If we were extra quick about it, Mom would open the special freezer
where she kept the remains of the winter draught and scoop out a
cupful of peppermint snow for each of us: one for me, and one for
Marie. We’d sit side by side in the heavy summer’s heat while the
clouds piled up and up, layer upon layer of gold with pulsing light in
their dark hearts. Marie liked to lick at the mound of snow in her mug
as if it were ice cream, while I preferred to let the heat melt it to
a shimmering slush before I sipped, sending a peppermint-sweet
coolness running through my whole body, the essence of winter to
banish summer’s weight.
We’d barely sleep from anticipation, the rumbles above echoed in our
tummies. In the middle of the night, Marie shook me awake to watch
faerie fire skip between the thunderheads. Then the downpour
started–first just a drop or two tapping the glass, and then quicker,
faster, a rising tempo, a thundering heartbeat, a deluge of chicken
soup, the essence of summer raining from the sky.

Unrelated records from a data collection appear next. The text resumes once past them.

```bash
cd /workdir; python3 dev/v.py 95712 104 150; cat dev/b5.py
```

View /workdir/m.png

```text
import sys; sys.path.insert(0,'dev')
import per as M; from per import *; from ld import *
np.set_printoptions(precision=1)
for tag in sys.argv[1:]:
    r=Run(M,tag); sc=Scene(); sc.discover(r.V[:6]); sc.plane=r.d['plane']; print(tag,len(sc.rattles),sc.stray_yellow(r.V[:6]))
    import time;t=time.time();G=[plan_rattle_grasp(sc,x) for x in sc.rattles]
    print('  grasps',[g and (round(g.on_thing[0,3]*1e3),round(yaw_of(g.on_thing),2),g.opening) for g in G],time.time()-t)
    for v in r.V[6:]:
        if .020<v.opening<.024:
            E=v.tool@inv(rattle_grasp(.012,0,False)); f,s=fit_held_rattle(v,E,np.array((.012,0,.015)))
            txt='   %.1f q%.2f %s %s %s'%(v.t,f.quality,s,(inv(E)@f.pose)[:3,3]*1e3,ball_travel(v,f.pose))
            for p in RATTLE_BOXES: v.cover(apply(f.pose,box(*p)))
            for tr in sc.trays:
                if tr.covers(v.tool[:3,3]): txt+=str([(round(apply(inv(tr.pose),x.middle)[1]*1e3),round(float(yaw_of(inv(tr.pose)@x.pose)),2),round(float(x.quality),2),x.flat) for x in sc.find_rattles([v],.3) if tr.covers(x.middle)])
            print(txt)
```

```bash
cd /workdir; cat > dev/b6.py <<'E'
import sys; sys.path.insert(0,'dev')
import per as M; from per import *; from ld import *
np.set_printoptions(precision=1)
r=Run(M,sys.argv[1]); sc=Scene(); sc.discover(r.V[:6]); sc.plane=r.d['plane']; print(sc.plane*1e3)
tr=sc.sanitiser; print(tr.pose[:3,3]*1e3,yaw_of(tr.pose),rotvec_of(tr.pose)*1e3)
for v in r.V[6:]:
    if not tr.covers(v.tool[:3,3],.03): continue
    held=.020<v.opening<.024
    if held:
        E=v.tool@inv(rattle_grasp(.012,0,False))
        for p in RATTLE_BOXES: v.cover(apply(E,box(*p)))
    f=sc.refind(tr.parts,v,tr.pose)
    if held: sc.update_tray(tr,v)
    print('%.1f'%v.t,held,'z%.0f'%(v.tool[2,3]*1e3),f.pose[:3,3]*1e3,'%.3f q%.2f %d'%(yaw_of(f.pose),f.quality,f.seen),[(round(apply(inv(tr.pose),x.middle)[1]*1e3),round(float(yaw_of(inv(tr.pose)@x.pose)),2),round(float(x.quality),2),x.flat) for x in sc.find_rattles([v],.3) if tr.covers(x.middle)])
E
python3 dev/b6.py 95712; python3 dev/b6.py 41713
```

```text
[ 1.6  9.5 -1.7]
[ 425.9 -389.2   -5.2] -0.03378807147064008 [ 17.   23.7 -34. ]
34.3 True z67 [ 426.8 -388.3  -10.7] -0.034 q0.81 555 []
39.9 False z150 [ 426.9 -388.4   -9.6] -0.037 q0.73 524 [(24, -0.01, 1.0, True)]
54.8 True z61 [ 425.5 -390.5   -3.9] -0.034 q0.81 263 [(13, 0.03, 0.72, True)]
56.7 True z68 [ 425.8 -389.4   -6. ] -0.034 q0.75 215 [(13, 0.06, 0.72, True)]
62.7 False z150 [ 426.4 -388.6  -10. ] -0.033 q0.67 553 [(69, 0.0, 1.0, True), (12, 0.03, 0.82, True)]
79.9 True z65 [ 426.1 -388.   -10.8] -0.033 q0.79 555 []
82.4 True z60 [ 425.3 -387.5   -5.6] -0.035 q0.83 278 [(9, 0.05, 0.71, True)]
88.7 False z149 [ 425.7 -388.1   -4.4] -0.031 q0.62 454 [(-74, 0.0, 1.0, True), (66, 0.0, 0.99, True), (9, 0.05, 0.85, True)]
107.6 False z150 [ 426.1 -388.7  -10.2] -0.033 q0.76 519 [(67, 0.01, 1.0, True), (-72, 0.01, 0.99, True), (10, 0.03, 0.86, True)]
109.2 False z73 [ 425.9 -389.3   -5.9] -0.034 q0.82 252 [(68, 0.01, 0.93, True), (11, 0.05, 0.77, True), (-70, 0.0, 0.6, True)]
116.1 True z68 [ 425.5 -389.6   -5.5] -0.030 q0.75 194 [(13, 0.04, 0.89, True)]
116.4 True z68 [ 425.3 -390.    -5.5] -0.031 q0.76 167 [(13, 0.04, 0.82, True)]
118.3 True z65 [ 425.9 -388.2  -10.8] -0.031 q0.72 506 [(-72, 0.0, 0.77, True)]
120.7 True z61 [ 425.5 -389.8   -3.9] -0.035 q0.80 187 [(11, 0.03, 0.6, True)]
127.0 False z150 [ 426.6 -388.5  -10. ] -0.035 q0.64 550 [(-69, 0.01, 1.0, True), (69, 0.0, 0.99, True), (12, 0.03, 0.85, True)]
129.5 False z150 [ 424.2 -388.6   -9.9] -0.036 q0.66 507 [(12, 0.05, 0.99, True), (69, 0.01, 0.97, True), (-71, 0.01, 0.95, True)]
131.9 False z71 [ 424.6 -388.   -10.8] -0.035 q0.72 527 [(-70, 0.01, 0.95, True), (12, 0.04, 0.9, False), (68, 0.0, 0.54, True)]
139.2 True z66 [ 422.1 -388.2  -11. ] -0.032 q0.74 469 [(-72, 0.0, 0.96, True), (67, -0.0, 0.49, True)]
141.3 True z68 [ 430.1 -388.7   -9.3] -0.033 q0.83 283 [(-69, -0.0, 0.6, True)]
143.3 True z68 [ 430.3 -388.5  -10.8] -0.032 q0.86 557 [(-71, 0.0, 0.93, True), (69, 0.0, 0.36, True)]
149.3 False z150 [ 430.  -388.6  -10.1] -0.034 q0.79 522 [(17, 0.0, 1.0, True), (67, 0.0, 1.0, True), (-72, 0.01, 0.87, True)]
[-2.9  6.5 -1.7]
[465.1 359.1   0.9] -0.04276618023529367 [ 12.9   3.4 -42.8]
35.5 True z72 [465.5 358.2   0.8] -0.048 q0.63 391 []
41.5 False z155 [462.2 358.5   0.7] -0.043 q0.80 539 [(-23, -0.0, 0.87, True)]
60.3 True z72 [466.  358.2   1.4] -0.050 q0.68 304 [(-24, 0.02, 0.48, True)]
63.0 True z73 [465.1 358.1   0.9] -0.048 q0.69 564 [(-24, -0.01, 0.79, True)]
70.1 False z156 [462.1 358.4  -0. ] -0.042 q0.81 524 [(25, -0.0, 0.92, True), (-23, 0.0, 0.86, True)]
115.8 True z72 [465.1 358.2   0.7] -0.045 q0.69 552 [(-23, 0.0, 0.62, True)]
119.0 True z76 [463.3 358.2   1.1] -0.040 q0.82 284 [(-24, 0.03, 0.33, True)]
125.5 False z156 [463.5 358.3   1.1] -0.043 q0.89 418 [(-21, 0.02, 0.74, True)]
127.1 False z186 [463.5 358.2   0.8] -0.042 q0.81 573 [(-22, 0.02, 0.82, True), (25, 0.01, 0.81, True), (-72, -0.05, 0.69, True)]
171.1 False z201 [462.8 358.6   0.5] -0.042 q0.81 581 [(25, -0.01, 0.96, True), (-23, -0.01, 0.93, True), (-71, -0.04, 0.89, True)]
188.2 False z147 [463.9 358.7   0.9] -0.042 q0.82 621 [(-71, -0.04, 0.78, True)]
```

At dawn, if school was out, Mom would let us play in the soup as it
poured down in warm sheets. Marie and I would put on red galoshes and
raincoats and charge out the door, with a shouted promise to be back
by dinner.
For hours we’d splash in fragrant puddles swirling with noodles like
earthworms. Or we would throw back our hoods and stand with our mouths
wide open, taking summer into every fiber of our being. It made you
feel warm through and through, like a heavy blanket, or a sister’s
hug.
Once, an old beater of a blue truck rumbled by too quickly and kicked
up a wave of soup from a pothole, soaking Marie’s leggings above her
galoshes. Her eyes filled up, and I thought she might cry, so I
stripped off my own raincoat and let the storm soak me until she
laughed and didn’t mind anymore.
We decided to go home a little early to change into dry clothes. When
we rounded the corner into our cul-de-sac, we were surprised to find
Mom in the street barefoot and coatless, stomping in a puddle, her
skirt hitched to her knees, shrieking like a child. For the first
time, it occurred to me she might have been a little girl once, too.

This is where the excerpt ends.